Nous proposons donc un algorithme décisionnel pour classifier les SARM communautaires et hospitaliers, en complément à l’épidémiologie du patient.
- La majorité des SARM-AC sont sensibles à la clindamycine, mais une proportion de SARM-AH l’est aussi. En effectuant une CMI à la lévofloxacine, devant une valeur de CMI ≤ 8 mg/L, la souche peut être classifiée en SARM-AC et devant une valeur de CMI ≥ 16 mg/L, la souche peut être classifiée en SARM-AH si le contexte épidémiologique et clinique est en faveur de cette classification.
- La majorité des SARM-AH sont résistants à la clindamycine, mais une proportion non négligeable de SARM-AC l’est aussi. En effectuant une CMI à la lévofloxacine, devant une valeur de CMI ≤ 8 mg/L, la souche peut être classifiée avec confiance en SARM-AC et devant une CMI ≥ 16 mg/L, en SARM-AH. Les résultats obtenus dans l’étude actuelle démontrent une discrimination parfaite des SARM-AC et des SARM-AH avec ces critères (annexe 3).
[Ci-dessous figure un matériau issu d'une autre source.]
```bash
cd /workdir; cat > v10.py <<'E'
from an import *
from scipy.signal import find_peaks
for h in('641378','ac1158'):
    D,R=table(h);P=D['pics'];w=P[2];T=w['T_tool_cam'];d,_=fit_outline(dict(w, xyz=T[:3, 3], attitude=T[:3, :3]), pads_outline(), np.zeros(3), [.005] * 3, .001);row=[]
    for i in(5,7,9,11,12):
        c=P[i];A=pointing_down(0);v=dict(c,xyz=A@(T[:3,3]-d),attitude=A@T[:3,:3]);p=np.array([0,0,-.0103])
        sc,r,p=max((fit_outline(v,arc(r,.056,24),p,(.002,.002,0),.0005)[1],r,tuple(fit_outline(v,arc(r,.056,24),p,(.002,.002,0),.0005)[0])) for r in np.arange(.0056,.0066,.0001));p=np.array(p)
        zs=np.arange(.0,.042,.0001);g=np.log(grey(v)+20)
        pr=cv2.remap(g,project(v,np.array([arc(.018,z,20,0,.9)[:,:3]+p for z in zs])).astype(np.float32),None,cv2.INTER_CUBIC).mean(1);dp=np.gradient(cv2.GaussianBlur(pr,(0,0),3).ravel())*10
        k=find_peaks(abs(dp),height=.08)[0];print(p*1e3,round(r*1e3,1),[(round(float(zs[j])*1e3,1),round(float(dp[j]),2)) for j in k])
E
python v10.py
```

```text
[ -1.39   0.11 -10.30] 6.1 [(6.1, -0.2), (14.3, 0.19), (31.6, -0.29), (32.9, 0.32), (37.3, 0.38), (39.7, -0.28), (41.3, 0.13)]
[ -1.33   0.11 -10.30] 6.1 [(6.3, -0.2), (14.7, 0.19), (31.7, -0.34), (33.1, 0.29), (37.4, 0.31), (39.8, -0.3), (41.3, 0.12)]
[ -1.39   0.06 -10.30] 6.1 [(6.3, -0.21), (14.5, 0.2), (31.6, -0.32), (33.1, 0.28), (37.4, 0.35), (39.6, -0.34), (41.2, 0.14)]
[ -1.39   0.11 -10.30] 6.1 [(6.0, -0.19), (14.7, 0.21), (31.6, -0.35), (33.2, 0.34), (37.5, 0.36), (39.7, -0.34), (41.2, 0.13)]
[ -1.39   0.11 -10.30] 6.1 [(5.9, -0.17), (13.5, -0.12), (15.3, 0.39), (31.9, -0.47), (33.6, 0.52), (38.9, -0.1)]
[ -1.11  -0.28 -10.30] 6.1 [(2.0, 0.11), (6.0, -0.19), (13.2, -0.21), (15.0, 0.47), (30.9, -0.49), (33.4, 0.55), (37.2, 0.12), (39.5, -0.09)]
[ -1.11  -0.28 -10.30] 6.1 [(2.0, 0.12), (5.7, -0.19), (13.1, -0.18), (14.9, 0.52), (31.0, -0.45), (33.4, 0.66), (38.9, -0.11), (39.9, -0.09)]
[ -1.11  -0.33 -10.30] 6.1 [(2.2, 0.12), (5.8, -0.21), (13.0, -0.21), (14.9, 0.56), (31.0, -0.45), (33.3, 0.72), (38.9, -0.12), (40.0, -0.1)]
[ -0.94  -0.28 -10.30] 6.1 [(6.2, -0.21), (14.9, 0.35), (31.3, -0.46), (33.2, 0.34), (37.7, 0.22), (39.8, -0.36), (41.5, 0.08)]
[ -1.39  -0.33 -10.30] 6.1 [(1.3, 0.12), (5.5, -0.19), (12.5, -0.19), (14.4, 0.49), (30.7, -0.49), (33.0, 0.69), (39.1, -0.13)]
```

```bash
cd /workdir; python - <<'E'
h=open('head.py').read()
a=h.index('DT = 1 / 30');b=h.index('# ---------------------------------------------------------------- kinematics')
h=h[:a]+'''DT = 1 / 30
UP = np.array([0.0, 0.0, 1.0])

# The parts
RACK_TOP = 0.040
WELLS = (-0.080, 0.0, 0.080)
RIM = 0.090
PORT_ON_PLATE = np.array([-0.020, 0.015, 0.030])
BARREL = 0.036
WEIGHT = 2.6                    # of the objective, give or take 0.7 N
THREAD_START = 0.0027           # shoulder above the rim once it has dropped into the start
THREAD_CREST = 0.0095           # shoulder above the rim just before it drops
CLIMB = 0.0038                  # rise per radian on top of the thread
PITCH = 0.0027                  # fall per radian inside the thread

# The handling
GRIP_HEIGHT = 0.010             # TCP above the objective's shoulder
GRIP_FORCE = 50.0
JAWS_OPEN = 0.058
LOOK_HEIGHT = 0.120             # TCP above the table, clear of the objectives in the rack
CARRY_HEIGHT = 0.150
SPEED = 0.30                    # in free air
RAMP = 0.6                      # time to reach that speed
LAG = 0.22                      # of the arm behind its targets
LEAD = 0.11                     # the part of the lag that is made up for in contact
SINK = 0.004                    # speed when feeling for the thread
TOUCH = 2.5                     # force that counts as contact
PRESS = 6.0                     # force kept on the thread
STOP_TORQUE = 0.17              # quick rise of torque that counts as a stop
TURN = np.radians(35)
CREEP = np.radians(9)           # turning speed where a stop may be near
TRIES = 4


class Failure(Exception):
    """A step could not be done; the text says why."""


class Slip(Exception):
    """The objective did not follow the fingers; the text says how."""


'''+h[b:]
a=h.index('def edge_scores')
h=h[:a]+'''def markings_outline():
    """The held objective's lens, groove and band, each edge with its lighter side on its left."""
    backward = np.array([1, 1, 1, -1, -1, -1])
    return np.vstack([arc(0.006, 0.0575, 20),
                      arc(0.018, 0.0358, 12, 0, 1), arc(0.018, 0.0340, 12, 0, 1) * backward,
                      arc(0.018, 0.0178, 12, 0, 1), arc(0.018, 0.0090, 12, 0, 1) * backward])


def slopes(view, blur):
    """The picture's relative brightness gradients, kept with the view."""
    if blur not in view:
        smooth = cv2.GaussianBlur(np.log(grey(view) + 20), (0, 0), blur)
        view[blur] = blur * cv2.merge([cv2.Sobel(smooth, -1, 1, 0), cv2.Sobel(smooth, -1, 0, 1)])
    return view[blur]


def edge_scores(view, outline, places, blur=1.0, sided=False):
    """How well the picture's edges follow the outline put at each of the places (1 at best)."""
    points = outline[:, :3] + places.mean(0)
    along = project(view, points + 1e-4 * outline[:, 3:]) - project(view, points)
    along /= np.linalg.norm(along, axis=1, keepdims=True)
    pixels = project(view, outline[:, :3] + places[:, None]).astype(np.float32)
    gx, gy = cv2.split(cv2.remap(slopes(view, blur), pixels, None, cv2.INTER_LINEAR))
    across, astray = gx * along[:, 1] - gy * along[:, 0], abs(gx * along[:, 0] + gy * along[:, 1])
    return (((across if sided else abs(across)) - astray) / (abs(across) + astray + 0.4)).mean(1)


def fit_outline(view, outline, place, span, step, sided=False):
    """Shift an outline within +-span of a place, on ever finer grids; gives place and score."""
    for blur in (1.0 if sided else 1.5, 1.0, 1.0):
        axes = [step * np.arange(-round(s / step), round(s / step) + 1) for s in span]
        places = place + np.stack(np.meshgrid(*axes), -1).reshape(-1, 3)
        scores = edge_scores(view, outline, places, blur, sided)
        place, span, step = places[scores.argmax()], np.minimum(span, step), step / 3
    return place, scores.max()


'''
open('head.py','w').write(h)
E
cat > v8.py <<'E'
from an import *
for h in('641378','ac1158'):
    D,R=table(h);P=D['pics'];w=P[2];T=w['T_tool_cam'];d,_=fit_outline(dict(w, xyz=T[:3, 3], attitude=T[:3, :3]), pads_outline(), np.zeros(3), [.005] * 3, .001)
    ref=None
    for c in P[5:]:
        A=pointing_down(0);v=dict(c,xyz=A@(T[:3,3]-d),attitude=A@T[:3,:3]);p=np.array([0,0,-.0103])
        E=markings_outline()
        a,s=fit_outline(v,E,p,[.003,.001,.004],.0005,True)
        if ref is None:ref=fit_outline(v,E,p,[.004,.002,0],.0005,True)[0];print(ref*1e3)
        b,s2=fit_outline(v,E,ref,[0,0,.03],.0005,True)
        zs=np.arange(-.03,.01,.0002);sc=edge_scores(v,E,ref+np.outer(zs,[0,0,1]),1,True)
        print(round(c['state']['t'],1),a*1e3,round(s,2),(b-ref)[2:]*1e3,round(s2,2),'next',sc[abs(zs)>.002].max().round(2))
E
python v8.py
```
- Devant une discordance clinique/épidémiologique et de laboratoire, dans un contexte de cohortage de patients ou toute autre raison pour laquelle une classification des SARM est jugée nécessaire, des tests supplémentaires moléculaires peuvent être effectués pour confirmer le type épidémique.
En conclusion, ce projet a permis d’objectiver que 10 % des Staphylococcus aureus isolés d’IPTMC sont des SARM. Lorsqu’une antibiothérapie est jugée nécessaire, le TMP-SMX et la doxycycline sont des antibiotiques qui possèdent une excellente activité pour la couverture des SARM acquis en communauté. En ce qui a trait à la classification des souches de SARM au laboratoire, basé sur ces résultats, nous proposons d’utiliser la sensibilité à la clindamycine et les valeurs de CMI à la lévofloxacine pour mieux discriminer entre un SARM-AC et un SARM-AH. S’il y a discordance entre les critères de laboratoire et les critères épidémiologiques ou cliniques, la souche peut être expédiée au LSPQ pour caractérisation moléculaire.